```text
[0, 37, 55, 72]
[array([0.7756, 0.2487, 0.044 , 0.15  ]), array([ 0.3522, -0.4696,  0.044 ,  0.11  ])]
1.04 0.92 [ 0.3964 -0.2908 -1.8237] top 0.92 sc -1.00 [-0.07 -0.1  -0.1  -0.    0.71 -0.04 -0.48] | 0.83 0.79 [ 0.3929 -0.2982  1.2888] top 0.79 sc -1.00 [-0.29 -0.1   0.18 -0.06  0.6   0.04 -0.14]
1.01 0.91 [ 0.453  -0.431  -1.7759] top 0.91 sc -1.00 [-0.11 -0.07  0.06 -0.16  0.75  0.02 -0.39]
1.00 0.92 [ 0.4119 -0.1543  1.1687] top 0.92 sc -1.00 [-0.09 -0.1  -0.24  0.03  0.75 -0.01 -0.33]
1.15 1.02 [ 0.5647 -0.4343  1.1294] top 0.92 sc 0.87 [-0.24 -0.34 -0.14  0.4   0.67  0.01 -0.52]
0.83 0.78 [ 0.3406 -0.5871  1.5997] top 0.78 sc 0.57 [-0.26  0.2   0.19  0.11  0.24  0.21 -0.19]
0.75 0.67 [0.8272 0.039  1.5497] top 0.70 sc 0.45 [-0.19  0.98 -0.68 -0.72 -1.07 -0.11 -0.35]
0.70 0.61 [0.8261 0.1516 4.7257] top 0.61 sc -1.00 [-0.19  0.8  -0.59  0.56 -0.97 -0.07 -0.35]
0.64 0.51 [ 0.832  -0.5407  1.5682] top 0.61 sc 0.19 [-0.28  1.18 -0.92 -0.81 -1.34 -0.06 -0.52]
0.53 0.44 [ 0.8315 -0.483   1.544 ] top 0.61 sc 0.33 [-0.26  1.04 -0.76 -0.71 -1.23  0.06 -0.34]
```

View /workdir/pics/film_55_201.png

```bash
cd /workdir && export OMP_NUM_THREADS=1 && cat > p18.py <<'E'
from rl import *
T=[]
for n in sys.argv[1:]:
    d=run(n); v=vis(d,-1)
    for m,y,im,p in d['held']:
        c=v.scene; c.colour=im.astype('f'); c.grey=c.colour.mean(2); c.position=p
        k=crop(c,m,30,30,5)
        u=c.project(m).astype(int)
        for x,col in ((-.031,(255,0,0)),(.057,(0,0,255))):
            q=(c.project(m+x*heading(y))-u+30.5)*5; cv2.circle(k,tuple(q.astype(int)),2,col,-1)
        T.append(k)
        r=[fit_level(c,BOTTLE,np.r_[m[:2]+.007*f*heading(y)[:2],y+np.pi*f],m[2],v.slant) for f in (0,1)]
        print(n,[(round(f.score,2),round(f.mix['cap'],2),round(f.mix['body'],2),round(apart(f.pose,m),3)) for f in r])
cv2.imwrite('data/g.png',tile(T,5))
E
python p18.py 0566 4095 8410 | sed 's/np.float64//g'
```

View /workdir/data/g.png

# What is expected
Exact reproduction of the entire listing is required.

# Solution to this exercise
```text
[0, 37, 55, 72]
[array([0.7756, 0.2487, 0.044 , 0.15  ]), array([ 0.3522, -0.4696,  0.044 ,  0.11  ])]
1.04 0.92 [ 0.3964 -0.2908 -1.8237] top 0.92 sc -1.00 [-0.07 -0.1  -0.1  -0.    0.71 -0.04 -0.48] | 0.83 0.79 [ 0.3929 -0.2982  1.2888] top 0.79 sc -1.00 [-0.29 -0.1   0.18 -0.06  0.6   0.04 -0.14]
1.01 0.91 [ 0.453  -0.431  -1.7759] top 0.91 sc -1.00 [-0.11 -0.07  0.06 -0.16  0.75  0.02 -0.39]
1.00 0.92 [ 0.4119 -0.1543  1.1687] top 0.92 sc -1.00 [-0.09 -0.1  -0.24  0.03  0.75 -0.01 -0.33]
1.15 1.02 [ 0.5647 -0.4343  1.1294] top 0.92 sc 0.87 [-0.24 -0.34 -0.14  0.4   0.67  0.01 -0.52]
0.83 0.78 [ 0.3406 -0.5871  1.5997] top 0.78 sc 0.57 [-0.26  0.2   0.19  0.11  0.24  0.21 -0.19]
0.75 0.67 [0.8272 0.039  1.5497] top 0.70 sc 0.45 [-0.19  0.98 -0.68 -0.72 -1.07 -0.11 -0.35]
0.70 0.61 [0.8261 0.1516 4.7257] top 0.61 sc -1.00 [-0.19  0.8  -0.59  0.56 -0.97 -0.07 -0.35]
0.64 0.51 [ 0.832  -0.5407  1.5682] top 0.61 sc 0.19 [-0.28  1.18 -0.92 -0.81 -1.34 -0.06 -0.52]
0.53 0.44 [ 0.8315 -0.483   1.544 ] top 0.61 sc 0.33 [-0.26  1.04 -0.76 -0.71 -1.23  0.06 -0.34]
```

View /workdir/pics/film_55_201.png

```bash
cd /workdir && export OMP_NUM_THREADS=1 && cat > p18.py <<'E'
from rl import *
T=[]
for n in sys.argv[1:]:
    d=run(n); v=vis(d,-1)
    for m,y,im,p in d['held']:
        c=v.scene; c.colour=im.astype('f'); c.grey=c.colour.mean(2); c.position=p
        k=crop(c,m,30,30,5)
        u=c.project(m).astype(int)
        for x,col in ((-.031,(255,0,0)),(.057,(0,0,255))):
            q=(c.project(m+x*heading(y))-u+30.5)*5; cv2.circle(k,tuple(q.astype(int)),2,col,-1)
        T.append(k)
        r=[fit_level(c,BOTTLE,np.r_[m[:2]+.007*f*heading(y)[:2],y+np.pi*f],m[2],v.slant) for f in (0,1)]
        print(n,[(round(f.score,2),round(f.mix['cap'],2),round(f.mix['body'],2),round(apart(f.pose,m),3)) for f in r])
cv2.imwrite('data/g.png',tile(T,5))
E
python p18.py 0566 4095 8410 | sed 's/np.float64//g'
```

View /workdir/data/g.png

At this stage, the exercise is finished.